Mesmo sem exigir tempo mínimo:

  • os pagamentos devem estar em dia
  • o prazo para solicitação deve ser respeitado 

  • Por escolha do beneficiario→ precisa cumprir tempo mínimo

  • Por situação específica → pode portar antes


O Guia de Compatibilidade da ANS

O Guia ANS é a ferramenta oficial que valida se você pode fazer portabilidade.

👉 Quando o Guia aprova:
você tem direito regulatório à portabilidade

Mas é importante entender:

  • ele valida a regra técnica

  • considera inclusive a idade

  • não substitui totalmente critérios comerciais

⏱️ Validade: aproximadamente 5 dias


Direito × realidade do mercado

👉 A portabilidade garante o direito de saída
👉 Mas não garante acesso irrestrito a qualquer plano

Isso significa que:

  • o direito existe

  • mas depende da existência de planos disponíveis


Idade e portabilidade

A ANS não estabelece limite de idade.

👉 Porém:

  • operadoras podem ter critérios comerciais

  • isso pode reduzir as opções disponíveis


Internação e portabilidade

Sim, é possível portar estando internado.

Mas:

  • o plano atual mantém a internação até a alta

  • o novo plano cobre eventos futuros

  • não há transferência automática

  • eventual transferência depende de avaliação médica e autorização


Tratamento de doença grave

Não impede a portabilidade.

👉 Pelo contrário: pode ser essencial para continuidade do cuidado.

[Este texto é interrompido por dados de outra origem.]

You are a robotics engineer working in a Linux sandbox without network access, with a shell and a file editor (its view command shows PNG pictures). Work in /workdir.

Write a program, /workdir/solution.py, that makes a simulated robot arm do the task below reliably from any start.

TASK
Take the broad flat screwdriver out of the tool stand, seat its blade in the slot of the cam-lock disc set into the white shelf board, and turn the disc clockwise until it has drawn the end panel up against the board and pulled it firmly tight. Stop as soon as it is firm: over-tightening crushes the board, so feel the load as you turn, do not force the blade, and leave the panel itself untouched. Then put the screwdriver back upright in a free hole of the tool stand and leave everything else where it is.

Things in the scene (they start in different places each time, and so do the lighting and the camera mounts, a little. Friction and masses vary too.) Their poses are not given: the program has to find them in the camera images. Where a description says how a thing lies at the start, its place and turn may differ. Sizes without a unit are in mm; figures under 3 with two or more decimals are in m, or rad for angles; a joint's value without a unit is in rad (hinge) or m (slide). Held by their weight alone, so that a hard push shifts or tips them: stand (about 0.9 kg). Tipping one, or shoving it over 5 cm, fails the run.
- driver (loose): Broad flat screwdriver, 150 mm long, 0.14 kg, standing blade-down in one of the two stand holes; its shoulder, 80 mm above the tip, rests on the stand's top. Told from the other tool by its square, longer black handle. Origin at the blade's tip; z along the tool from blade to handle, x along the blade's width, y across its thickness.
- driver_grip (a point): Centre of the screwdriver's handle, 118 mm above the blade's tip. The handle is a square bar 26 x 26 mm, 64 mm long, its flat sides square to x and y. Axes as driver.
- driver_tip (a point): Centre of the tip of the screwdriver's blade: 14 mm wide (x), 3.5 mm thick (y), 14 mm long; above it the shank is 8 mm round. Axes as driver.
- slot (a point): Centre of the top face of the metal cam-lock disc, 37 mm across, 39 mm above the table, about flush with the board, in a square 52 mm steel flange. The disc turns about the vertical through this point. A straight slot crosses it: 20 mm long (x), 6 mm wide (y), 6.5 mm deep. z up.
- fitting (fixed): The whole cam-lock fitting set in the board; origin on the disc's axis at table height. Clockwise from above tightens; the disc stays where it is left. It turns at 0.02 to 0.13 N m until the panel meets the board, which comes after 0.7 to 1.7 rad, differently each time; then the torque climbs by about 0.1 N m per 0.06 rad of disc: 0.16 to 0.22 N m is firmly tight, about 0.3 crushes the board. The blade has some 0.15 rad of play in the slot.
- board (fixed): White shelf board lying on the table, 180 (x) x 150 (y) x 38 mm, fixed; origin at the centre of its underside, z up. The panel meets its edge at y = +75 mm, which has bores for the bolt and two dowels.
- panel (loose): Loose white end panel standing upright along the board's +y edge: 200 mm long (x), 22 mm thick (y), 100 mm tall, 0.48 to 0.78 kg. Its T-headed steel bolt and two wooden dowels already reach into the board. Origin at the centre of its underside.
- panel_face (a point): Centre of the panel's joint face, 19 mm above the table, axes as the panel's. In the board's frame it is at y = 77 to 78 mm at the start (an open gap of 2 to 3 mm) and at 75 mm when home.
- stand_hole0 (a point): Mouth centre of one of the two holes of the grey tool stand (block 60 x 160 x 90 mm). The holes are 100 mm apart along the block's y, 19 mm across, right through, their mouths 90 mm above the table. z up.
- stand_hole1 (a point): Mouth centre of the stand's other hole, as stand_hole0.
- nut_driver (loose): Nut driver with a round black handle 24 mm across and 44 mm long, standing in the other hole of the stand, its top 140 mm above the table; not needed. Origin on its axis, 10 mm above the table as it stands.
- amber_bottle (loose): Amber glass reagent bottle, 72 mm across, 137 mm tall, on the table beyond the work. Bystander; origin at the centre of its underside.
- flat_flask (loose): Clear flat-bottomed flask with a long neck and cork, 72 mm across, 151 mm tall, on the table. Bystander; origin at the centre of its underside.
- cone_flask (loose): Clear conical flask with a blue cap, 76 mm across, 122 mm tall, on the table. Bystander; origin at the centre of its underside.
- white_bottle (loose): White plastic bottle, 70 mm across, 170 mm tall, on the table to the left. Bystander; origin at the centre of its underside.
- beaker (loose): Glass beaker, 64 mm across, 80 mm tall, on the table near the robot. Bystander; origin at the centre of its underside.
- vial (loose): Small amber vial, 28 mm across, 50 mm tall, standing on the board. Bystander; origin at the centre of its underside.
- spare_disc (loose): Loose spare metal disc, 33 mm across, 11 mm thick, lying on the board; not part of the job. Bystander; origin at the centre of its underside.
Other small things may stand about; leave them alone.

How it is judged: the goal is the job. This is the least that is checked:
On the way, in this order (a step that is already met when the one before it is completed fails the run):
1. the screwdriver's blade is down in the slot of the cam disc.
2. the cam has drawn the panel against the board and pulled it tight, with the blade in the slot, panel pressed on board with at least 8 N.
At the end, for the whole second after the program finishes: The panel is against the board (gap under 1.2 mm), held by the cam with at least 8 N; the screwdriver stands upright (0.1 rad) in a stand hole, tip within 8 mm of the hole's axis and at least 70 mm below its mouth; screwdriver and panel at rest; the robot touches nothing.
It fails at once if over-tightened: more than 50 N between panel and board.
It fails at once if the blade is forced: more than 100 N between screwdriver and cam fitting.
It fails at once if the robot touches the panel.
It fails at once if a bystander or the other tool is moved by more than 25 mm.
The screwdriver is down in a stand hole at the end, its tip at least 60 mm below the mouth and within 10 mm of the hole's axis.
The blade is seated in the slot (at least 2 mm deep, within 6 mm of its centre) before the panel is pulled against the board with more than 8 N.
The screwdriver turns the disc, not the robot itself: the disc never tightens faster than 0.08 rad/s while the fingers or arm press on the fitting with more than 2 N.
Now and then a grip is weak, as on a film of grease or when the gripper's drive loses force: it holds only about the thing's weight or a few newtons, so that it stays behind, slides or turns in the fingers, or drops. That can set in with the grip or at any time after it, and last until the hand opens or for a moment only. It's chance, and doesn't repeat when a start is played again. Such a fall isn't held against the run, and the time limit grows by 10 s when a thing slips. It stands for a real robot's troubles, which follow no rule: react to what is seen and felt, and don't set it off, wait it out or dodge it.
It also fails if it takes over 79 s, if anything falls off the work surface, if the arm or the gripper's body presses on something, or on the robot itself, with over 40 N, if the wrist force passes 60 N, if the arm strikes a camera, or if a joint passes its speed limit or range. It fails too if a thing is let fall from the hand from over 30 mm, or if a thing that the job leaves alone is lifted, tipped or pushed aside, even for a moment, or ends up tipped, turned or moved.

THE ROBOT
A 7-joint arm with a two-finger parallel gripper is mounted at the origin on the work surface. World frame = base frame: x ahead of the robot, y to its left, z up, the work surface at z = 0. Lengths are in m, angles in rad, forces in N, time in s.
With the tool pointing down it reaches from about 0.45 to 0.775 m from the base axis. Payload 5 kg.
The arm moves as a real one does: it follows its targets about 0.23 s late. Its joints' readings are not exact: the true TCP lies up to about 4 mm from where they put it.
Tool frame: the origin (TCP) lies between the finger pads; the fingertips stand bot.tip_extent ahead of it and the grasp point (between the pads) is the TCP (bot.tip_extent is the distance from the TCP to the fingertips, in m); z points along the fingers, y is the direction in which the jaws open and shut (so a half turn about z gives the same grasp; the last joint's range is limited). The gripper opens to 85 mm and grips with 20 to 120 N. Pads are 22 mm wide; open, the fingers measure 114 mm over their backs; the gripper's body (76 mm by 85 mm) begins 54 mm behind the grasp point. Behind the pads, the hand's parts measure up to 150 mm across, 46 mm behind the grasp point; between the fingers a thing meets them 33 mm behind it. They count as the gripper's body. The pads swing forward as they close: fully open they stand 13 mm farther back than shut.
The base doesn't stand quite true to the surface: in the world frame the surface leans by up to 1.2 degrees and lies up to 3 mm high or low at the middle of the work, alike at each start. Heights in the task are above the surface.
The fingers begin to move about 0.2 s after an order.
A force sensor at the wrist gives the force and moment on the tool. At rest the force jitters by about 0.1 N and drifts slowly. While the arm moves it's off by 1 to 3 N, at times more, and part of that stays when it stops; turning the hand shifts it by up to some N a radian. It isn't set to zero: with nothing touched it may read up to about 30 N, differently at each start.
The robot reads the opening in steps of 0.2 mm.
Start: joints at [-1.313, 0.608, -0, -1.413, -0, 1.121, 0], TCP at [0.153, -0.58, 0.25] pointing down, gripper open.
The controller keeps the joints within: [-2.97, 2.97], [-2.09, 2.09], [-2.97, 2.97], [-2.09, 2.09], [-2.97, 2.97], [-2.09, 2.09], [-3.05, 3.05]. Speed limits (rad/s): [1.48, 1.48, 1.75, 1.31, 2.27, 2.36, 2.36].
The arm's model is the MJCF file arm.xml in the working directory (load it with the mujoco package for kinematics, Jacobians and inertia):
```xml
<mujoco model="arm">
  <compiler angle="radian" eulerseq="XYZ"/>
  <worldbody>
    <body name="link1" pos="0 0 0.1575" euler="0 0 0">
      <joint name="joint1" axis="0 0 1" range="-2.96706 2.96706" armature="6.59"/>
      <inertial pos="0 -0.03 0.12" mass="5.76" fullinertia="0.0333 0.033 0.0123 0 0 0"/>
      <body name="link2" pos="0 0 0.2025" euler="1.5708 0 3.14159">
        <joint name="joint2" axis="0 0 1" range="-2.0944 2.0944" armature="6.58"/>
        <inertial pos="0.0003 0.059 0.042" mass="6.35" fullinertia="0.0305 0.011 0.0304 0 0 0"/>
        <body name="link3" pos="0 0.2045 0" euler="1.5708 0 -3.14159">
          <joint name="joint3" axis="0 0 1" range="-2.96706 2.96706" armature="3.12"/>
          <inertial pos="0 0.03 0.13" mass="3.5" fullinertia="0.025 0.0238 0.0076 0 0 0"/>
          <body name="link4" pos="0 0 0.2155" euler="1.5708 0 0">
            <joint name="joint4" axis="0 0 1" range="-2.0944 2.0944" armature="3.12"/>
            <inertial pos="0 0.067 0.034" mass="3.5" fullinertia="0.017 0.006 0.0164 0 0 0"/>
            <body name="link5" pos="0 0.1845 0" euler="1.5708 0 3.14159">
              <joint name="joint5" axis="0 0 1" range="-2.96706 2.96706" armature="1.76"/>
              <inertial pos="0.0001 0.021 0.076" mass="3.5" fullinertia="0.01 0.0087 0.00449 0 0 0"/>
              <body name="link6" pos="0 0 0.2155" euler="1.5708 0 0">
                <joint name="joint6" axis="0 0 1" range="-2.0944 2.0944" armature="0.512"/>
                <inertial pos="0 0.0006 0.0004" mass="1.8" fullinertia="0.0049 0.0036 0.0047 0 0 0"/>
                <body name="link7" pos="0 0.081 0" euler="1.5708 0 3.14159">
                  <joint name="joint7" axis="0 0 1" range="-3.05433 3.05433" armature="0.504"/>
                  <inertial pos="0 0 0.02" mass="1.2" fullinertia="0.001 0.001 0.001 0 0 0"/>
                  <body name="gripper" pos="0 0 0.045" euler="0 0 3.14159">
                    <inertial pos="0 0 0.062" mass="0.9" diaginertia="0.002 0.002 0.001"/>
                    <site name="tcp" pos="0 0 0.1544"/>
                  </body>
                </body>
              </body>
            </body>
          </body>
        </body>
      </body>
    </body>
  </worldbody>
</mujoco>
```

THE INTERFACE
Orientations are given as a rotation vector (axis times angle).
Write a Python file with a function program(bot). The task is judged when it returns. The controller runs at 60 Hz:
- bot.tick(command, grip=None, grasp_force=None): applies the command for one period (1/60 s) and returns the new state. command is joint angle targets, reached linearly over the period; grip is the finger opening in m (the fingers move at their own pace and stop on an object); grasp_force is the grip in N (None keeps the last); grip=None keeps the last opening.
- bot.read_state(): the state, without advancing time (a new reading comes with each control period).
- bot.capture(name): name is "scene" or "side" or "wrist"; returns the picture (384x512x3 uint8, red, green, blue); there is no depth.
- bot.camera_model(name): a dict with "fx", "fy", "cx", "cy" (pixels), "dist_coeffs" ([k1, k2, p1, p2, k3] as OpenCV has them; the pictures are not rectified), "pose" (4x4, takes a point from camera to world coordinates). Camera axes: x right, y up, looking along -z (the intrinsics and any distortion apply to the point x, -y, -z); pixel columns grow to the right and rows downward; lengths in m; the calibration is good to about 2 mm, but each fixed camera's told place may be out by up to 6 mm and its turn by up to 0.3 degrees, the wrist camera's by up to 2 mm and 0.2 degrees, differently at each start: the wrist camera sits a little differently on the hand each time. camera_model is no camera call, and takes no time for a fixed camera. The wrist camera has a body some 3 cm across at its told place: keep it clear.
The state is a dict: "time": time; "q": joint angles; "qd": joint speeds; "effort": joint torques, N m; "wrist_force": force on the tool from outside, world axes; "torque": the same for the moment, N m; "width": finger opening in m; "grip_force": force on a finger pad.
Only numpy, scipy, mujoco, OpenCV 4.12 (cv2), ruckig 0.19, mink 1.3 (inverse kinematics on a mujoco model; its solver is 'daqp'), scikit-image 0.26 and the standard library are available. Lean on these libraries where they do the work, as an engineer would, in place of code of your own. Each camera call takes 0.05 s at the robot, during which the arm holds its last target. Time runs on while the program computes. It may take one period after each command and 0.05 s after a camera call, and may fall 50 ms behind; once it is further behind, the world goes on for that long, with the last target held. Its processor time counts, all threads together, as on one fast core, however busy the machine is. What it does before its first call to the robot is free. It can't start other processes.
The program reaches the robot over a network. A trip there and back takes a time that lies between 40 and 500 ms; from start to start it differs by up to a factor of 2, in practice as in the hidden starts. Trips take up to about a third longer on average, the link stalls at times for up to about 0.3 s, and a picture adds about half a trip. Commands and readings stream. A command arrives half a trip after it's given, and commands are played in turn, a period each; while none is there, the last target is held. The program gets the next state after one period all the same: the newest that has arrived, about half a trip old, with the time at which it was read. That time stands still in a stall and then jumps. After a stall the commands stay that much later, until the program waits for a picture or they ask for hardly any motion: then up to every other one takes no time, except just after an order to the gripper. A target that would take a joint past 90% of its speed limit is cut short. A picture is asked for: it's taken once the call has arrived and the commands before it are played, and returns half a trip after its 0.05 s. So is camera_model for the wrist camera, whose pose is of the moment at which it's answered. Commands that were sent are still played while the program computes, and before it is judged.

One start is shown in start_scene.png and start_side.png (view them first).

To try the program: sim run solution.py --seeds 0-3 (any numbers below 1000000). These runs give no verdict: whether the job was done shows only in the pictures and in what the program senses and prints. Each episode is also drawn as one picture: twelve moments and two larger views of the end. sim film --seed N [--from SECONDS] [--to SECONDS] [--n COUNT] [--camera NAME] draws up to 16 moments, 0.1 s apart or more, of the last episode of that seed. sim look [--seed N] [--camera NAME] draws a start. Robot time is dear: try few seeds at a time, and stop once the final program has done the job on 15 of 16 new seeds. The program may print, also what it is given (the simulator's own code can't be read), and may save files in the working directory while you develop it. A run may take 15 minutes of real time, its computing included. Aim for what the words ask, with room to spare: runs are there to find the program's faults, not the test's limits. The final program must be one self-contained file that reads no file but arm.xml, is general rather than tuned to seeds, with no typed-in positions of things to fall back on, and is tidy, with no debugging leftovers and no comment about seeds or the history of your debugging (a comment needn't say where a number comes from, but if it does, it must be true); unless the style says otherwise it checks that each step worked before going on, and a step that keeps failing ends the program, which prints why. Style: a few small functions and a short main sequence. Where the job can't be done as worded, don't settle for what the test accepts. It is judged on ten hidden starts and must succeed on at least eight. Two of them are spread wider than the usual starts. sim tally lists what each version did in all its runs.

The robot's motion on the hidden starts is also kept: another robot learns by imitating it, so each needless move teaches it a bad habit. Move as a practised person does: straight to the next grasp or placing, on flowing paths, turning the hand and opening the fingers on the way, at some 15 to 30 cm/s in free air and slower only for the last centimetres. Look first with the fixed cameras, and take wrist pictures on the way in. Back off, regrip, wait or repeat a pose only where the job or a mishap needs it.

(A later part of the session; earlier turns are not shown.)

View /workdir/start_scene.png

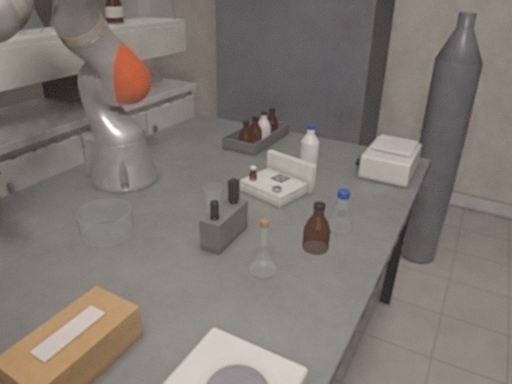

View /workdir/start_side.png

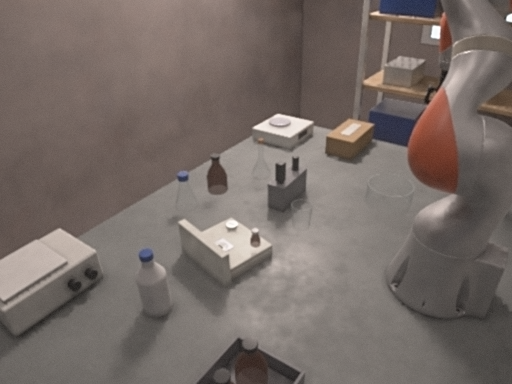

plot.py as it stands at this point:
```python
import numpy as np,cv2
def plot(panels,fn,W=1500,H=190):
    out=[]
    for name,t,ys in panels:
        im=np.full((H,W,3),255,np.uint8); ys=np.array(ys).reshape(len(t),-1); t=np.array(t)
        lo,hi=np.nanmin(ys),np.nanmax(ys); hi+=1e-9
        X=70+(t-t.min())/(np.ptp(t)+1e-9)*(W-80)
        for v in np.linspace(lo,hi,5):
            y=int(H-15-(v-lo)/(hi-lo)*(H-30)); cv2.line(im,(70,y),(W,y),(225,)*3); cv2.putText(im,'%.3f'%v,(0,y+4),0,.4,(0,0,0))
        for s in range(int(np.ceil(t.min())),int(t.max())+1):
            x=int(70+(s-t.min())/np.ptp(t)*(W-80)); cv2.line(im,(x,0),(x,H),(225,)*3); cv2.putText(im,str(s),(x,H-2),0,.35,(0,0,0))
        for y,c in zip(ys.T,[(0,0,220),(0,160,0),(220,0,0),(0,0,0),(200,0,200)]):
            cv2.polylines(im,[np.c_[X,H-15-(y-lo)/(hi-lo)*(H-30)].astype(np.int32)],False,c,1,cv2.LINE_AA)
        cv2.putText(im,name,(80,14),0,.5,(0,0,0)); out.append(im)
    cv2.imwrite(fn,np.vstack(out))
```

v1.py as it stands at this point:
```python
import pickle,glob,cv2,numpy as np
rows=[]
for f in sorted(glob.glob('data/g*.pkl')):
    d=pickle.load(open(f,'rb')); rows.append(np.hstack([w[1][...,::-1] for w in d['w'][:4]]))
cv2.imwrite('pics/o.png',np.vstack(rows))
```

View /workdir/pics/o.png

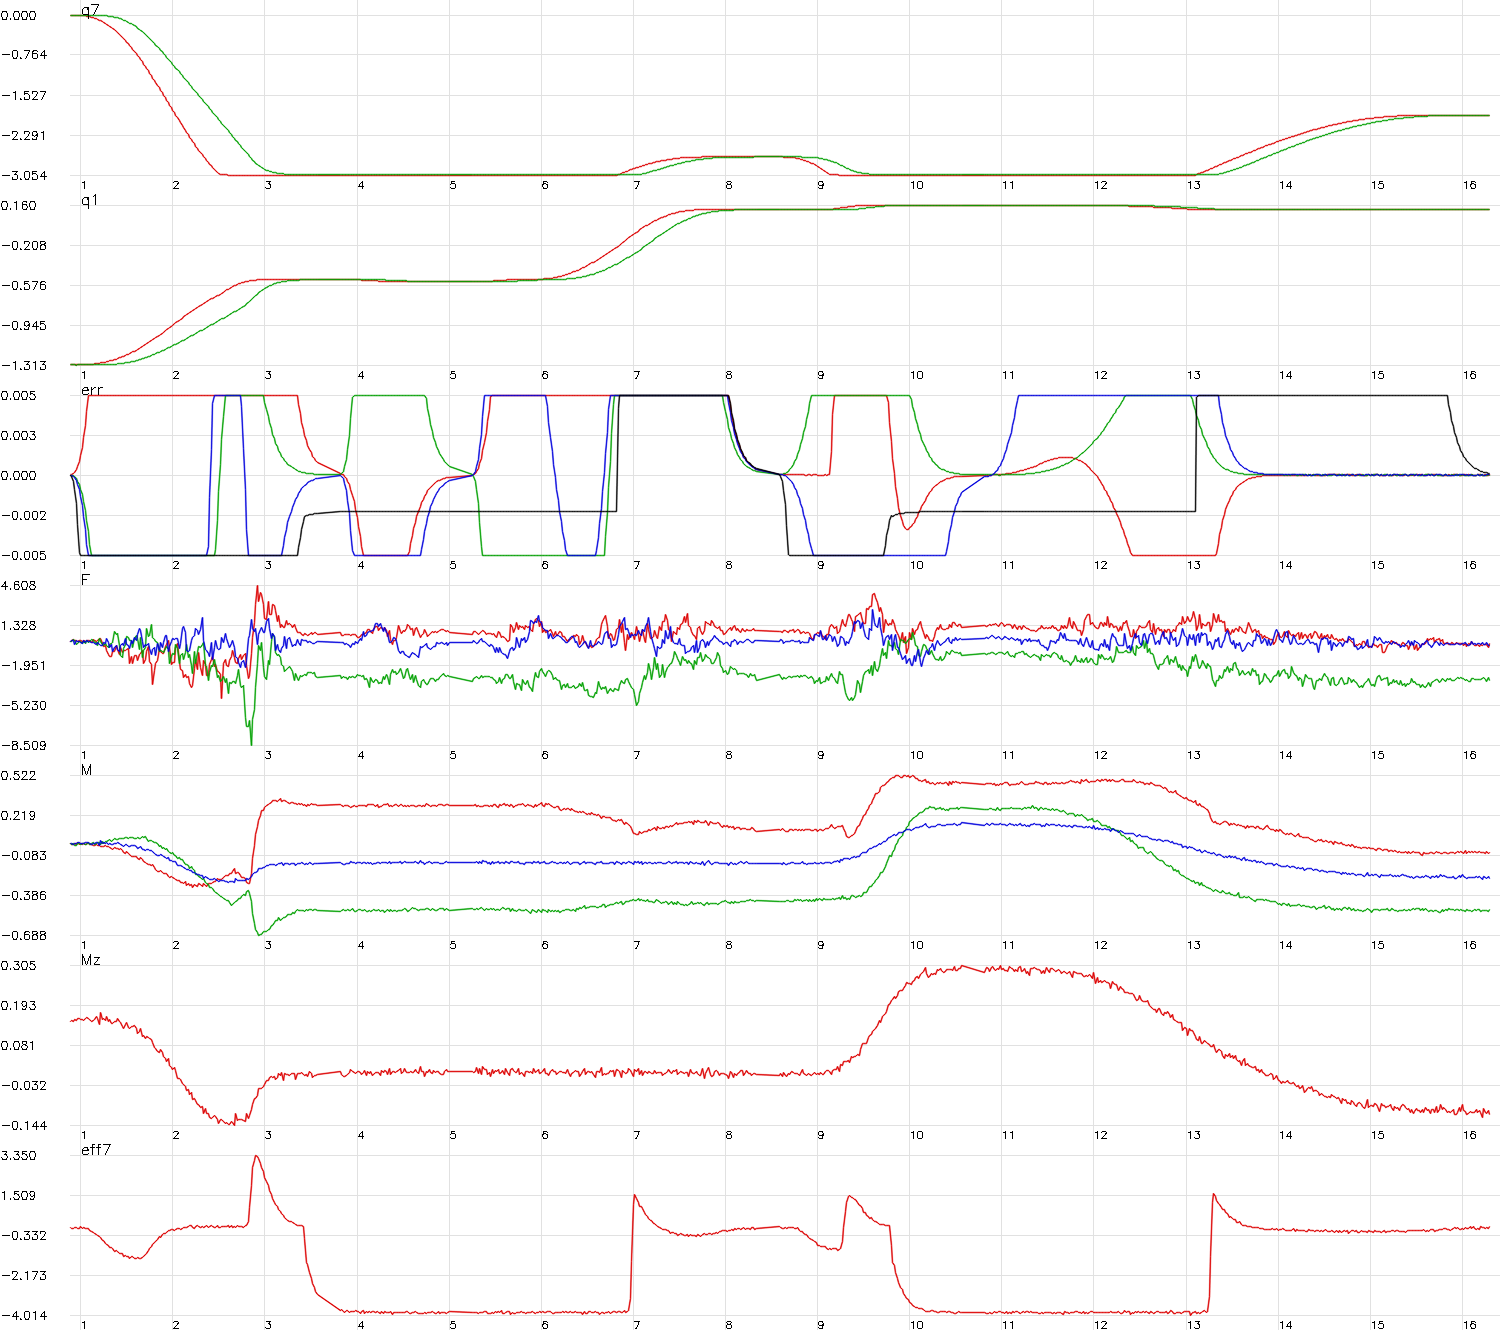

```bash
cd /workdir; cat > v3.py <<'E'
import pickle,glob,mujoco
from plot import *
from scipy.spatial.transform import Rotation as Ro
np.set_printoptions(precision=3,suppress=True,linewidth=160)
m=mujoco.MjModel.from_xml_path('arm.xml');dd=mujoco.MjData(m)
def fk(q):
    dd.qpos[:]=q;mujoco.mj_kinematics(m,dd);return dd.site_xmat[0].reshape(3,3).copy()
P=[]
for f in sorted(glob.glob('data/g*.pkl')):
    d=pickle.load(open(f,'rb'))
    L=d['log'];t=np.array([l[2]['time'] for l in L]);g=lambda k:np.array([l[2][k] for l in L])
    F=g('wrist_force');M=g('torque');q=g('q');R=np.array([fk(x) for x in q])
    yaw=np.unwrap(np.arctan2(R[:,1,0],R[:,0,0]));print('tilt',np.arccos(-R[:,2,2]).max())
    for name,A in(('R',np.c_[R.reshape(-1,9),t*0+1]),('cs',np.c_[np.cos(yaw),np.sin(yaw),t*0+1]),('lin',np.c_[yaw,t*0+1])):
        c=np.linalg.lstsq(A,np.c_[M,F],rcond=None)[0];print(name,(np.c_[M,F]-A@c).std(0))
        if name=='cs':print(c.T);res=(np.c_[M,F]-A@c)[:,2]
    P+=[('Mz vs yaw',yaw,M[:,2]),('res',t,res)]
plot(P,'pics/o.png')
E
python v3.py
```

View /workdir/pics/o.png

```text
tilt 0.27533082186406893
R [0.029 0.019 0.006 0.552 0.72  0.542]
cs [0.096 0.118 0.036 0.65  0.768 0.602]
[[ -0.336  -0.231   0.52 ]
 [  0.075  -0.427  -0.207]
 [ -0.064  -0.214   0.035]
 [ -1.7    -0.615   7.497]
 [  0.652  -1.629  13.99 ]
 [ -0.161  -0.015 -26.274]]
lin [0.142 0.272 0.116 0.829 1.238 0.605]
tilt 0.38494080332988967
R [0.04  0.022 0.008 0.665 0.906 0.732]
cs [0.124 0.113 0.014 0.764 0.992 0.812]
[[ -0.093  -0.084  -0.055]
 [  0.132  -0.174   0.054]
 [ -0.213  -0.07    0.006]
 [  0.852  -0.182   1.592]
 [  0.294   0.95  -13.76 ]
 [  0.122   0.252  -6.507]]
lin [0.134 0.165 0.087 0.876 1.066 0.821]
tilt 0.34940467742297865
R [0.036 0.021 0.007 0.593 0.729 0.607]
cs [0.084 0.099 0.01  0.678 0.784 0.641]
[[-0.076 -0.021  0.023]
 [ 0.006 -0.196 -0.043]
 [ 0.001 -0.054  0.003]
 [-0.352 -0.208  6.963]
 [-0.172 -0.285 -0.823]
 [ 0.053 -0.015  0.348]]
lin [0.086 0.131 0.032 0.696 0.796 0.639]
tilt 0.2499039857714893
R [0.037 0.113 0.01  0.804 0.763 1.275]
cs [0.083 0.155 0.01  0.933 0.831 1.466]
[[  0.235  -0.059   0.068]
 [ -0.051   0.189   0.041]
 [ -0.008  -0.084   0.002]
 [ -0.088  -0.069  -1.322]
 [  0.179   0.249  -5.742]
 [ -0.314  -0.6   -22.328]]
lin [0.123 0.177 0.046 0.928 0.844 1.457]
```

Tipos de contratação de plano
Plano individual
  • contratação direta pelo beneficiário, basta ter um CPF para ter o direito a compra do plano de saude.


Plano coletivo por adesão
  • exige vínculo com Entidade de Classe sendo uma Associação ou Sindicato onde o beneficiário é elegivel por meio de sua profissão e/ou graduação.


Plano coletivo empresarial
  • exige CNPJ ou vínculo de elegibilidade com o CNPJ


Compatibilidade de planos

Não é possível escolher qualquer plano.

👉 Existe equivalência técnica (faixa de preço e cobertura)


Erros mais comuns
  • perder prazo

  • escolher plano incompatível

  • documentação incompleta

  • enquadramento incorreto


 Perguntas Frequentes

Posso portar a qualquer momento?

Sim, desde que você esteja dentro da janela da portabilidade ou enquadrado em uma situação de portabilidade especial.


Posso portar com menos de 2 anos?

Sim, desde que esteja em um dos motivos de portabilidade especial.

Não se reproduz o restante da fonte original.